E2.1 ELM v2 Data Architecture

                    

Poster TitleA new data architecture for ELM v2: implications for coupling and simulation of disturbance
AuthorsPeter Thornton, Teklu Tesfa, Michael Brunke
First AuthorPeter Thornton
Session TypeE3SM Session
Session IDE2
Submission TypePoster
GroupLand
Experiment
Poster Link




Abstract

A new data architecture is being implemented for ELM v2, which introduces a new level in the nested sub-grid hierarchy, standardizes the science basis for coupling to other E3SM components, and provides a foundation for new functionality that represents the influence of time-since-disturbance on states and fluxes tracked at the level of the soil column. The first stage of this development work, now complete, has standardized the topology information stored for each level of the ELM sub-grid hierarchy, and has introduced the topographic unit as a new sub-grid level.
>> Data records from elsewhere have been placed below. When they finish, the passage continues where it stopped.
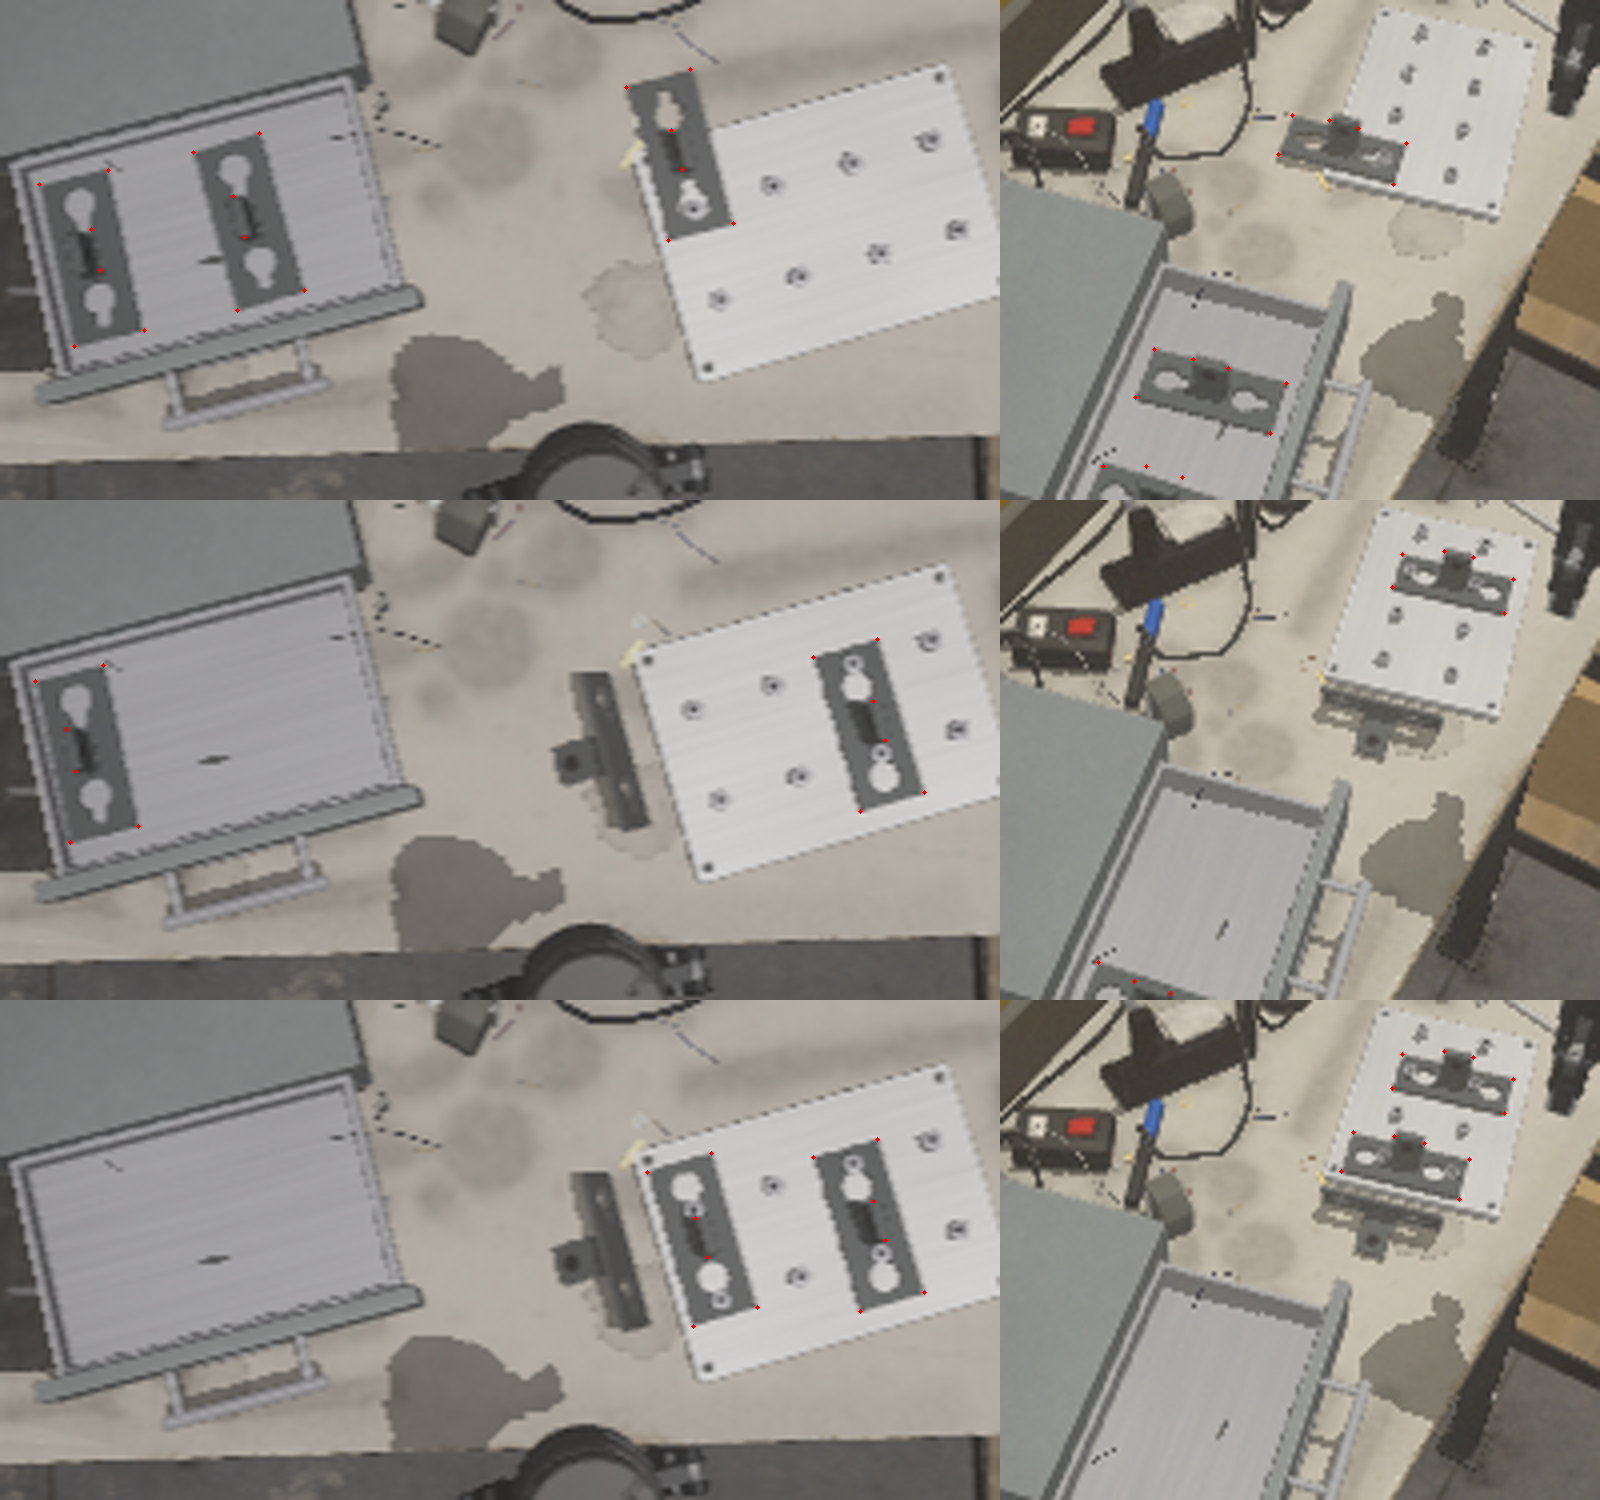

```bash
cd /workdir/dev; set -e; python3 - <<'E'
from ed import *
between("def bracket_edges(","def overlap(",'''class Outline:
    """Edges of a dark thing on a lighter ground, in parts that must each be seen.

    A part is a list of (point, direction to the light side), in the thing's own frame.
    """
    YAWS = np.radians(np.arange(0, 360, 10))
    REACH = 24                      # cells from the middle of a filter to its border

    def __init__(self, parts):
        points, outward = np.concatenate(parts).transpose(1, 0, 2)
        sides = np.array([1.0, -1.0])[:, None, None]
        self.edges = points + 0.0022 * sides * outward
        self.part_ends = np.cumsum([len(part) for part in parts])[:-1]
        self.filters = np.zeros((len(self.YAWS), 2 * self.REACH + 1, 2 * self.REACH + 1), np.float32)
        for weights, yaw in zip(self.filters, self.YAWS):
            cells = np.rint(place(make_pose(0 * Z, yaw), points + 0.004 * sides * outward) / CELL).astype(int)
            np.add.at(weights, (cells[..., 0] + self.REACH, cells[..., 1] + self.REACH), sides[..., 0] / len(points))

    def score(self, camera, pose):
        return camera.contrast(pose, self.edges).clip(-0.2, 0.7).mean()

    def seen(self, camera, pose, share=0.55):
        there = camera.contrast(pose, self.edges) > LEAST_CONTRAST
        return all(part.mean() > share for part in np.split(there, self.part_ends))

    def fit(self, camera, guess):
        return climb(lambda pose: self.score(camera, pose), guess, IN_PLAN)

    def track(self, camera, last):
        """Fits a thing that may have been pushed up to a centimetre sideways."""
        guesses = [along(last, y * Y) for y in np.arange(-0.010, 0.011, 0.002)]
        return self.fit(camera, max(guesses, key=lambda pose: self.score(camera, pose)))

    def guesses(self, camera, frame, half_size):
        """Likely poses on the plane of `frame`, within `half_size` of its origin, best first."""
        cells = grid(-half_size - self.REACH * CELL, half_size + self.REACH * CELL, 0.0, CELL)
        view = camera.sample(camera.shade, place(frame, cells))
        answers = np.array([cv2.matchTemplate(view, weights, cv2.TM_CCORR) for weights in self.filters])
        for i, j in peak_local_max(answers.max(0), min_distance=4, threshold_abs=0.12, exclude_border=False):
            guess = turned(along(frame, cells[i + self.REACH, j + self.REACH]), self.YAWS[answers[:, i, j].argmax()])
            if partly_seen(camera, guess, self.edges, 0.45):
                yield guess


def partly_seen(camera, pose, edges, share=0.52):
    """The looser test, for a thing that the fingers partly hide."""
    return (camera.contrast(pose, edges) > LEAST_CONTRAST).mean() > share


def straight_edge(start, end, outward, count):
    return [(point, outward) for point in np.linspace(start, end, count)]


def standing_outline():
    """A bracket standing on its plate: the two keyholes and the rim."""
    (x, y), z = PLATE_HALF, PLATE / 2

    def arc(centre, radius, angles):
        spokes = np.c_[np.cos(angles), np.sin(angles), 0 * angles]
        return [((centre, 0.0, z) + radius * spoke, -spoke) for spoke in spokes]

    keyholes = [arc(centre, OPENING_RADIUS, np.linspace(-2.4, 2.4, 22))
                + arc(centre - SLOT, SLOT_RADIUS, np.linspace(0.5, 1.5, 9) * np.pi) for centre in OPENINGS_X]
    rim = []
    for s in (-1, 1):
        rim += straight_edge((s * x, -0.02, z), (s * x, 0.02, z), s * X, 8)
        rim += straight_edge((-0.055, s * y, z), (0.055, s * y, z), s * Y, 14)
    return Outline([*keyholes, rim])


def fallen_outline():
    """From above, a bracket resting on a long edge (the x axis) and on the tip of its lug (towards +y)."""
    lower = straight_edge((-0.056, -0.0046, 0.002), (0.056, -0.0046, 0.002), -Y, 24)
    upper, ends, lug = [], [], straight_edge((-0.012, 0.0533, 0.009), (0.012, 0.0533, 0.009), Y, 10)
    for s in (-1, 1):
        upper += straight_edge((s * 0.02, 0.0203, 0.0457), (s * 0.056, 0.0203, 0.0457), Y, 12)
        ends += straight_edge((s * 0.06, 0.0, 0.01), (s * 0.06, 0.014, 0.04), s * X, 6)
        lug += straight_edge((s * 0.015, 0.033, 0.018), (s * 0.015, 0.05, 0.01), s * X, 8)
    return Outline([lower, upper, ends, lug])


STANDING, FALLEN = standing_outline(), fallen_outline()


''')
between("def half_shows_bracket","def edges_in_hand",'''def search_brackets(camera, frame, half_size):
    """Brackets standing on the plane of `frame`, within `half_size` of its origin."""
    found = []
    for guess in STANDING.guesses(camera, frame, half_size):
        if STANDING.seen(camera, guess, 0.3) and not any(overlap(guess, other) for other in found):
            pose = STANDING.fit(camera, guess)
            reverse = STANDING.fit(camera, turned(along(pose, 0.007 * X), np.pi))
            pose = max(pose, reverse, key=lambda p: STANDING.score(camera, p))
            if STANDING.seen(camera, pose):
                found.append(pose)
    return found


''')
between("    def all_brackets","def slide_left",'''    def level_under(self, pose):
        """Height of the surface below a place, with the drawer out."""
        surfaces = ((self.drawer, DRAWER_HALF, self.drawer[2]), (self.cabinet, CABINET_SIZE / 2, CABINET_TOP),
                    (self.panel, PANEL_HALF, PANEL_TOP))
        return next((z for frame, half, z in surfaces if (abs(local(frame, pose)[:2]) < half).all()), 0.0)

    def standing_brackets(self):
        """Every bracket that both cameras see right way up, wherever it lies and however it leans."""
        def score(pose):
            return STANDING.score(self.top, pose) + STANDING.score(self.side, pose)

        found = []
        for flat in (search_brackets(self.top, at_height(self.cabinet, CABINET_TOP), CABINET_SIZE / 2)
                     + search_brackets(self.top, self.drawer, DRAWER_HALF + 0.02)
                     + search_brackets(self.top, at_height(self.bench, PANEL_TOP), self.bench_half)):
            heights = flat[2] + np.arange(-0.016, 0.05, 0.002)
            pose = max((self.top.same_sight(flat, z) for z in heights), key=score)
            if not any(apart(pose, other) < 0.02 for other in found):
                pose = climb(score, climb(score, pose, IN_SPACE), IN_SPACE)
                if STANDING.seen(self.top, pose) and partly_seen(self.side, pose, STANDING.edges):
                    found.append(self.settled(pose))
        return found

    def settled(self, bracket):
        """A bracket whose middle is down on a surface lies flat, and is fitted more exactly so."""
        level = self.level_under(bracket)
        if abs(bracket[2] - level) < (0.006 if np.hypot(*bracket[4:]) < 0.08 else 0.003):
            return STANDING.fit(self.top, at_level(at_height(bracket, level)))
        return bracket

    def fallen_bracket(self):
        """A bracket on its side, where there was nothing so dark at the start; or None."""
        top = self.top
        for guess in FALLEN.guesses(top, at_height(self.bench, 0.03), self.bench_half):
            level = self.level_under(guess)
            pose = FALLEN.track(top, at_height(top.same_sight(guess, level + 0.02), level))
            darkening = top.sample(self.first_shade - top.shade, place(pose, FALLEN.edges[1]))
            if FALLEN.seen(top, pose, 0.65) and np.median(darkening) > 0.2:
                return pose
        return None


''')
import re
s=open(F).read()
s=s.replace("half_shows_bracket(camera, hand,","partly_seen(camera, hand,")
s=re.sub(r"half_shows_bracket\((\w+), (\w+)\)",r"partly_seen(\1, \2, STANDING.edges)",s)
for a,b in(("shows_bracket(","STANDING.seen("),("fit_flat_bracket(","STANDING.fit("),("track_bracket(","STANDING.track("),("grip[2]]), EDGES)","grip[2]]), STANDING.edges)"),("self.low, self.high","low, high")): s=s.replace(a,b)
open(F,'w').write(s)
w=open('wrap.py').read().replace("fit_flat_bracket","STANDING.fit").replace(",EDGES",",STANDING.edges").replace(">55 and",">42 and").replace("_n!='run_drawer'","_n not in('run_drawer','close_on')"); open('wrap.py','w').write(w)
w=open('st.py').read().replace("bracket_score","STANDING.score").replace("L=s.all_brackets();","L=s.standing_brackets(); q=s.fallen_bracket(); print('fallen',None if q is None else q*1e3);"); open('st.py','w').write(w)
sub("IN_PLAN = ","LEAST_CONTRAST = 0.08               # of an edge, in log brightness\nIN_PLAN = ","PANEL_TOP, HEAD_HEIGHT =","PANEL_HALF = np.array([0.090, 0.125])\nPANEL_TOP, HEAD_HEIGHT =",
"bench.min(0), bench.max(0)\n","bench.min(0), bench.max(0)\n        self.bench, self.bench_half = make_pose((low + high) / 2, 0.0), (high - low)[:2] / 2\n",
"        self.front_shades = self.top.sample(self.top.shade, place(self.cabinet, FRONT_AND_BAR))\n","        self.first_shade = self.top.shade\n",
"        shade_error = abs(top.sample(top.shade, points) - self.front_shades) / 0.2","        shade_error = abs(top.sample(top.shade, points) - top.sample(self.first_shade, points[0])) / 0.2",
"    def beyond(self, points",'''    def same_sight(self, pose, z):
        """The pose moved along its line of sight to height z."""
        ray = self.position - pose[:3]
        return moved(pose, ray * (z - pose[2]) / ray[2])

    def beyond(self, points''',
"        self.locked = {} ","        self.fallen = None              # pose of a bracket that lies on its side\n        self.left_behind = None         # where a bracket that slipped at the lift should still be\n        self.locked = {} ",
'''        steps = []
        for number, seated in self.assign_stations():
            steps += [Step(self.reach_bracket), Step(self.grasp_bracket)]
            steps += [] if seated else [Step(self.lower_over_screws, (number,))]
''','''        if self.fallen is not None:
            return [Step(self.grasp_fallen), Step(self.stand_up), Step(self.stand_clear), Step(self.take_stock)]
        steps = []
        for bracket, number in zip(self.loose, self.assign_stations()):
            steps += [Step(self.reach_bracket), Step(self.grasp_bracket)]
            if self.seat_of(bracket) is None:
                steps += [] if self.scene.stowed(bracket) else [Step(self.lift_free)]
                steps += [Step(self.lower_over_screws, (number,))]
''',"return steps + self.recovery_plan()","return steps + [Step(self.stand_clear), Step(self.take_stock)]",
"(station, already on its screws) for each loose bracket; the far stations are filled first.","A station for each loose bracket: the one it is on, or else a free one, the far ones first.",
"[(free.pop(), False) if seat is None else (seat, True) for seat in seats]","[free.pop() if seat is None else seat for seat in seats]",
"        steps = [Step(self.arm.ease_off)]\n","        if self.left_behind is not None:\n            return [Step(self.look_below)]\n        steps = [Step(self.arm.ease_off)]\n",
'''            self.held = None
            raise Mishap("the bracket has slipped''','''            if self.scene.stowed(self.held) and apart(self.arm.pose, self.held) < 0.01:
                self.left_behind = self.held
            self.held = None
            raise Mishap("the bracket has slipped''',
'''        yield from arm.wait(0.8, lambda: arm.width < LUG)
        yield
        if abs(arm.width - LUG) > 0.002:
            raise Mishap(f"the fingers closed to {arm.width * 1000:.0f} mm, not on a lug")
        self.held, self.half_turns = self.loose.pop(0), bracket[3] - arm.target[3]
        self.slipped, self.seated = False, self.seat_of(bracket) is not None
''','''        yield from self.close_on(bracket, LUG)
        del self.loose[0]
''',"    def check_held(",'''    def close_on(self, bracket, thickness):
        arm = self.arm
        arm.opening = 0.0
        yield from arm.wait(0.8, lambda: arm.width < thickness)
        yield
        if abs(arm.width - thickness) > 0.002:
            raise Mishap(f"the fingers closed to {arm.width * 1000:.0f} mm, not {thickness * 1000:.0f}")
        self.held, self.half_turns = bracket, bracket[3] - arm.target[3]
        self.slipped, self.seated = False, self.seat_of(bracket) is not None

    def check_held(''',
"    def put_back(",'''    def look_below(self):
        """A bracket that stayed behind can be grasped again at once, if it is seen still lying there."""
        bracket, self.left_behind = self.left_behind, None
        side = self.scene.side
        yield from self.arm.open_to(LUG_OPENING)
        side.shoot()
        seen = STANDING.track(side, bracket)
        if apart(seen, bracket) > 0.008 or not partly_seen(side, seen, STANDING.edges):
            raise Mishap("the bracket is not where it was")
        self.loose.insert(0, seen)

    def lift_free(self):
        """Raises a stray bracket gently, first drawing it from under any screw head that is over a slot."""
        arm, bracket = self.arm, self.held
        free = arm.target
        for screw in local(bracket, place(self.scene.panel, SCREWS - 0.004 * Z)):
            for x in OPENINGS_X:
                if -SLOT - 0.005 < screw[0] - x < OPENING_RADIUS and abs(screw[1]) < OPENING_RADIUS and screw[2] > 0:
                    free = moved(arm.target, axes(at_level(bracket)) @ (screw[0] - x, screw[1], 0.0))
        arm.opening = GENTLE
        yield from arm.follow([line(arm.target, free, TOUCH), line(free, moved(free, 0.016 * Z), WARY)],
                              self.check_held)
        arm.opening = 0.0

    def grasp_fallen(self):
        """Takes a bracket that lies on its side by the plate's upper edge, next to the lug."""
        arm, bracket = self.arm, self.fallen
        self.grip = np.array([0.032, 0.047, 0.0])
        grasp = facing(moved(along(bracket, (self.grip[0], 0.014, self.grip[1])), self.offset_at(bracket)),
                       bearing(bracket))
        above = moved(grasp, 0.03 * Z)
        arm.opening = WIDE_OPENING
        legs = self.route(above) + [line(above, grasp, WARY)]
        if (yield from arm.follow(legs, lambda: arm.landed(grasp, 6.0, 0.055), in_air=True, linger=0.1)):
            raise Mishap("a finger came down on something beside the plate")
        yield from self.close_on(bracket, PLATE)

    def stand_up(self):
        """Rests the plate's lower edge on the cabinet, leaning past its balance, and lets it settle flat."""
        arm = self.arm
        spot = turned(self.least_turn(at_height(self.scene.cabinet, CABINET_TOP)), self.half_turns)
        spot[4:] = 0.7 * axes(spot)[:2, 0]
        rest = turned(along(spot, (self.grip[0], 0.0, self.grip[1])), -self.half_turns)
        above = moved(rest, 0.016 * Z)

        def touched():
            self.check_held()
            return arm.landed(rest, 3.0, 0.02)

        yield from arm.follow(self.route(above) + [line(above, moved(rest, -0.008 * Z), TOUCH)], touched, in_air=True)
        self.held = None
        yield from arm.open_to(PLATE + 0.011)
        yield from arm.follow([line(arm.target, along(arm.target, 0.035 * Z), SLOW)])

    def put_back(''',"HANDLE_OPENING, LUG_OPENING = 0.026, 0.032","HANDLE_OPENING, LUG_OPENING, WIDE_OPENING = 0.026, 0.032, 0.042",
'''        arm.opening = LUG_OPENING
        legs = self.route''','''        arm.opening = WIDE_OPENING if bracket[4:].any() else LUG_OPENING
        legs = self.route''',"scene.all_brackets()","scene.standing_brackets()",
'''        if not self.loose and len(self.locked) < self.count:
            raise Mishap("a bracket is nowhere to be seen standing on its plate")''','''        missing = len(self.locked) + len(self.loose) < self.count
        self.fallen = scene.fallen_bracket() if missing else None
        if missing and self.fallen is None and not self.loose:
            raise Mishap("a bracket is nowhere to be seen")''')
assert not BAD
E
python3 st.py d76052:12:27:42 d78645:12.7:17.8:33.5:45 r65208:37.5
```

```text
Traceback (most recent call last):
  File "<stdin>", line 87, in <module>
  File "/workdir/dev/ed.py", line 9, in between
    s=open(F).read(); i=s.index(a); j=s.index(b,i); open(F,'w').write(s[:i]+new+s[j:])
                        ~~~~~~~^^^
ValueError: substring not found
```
That creates a hierarchy arranged as: gridcell - topounit - landunit - column - vegetation (pft) - cohort (used by FATES). In ELM v1, near-surface weather forcings from the atmosphere to the land were delivered at the gridcell level, with some downscaling applied to some fields to produce column-level quantities, in support of the dynamic land ice model. In ELM v2, all surface weather forcing is delivered from the atmosphere to the land at the level of the topographic unit (topounit), where differences in elevation, slope and aspect can be downscaled consistently, or delivered from independent atmospheric physics columns. The new architecture also provides flexibility for forcings from other coupled components (e.g. river model, or eventually a coastal ocean) to be applied to the land sub-grid at other levels, as appropriate. The second stage of this development, underway now and scheduled for completion in CY 2018, divides the state and flux variables for water, energy, carbon, and nutrients into subsets that are native either to the soil column or to the vegetation or plant functional type (PFT) sub-grid level. This structural change provides more clarity in the code about which variables are maintained at which sub-grid level, and where to find variables within the fundamental data types. It also lays the foundation for new science by implementing an arbitrary number of soil columns on each vegetated landunit, and providing a data mechanism for tracking both the land area associated with each soil column and an area-associated distribution of time-since-disturbance within each of those columns. Examples of the new data structures are shown, illustrating the standardized topologies, atmospheric coupling, potential for component coupling at other sub-grid levels, and implementation for the purpose of improved simulation of disturbance effects.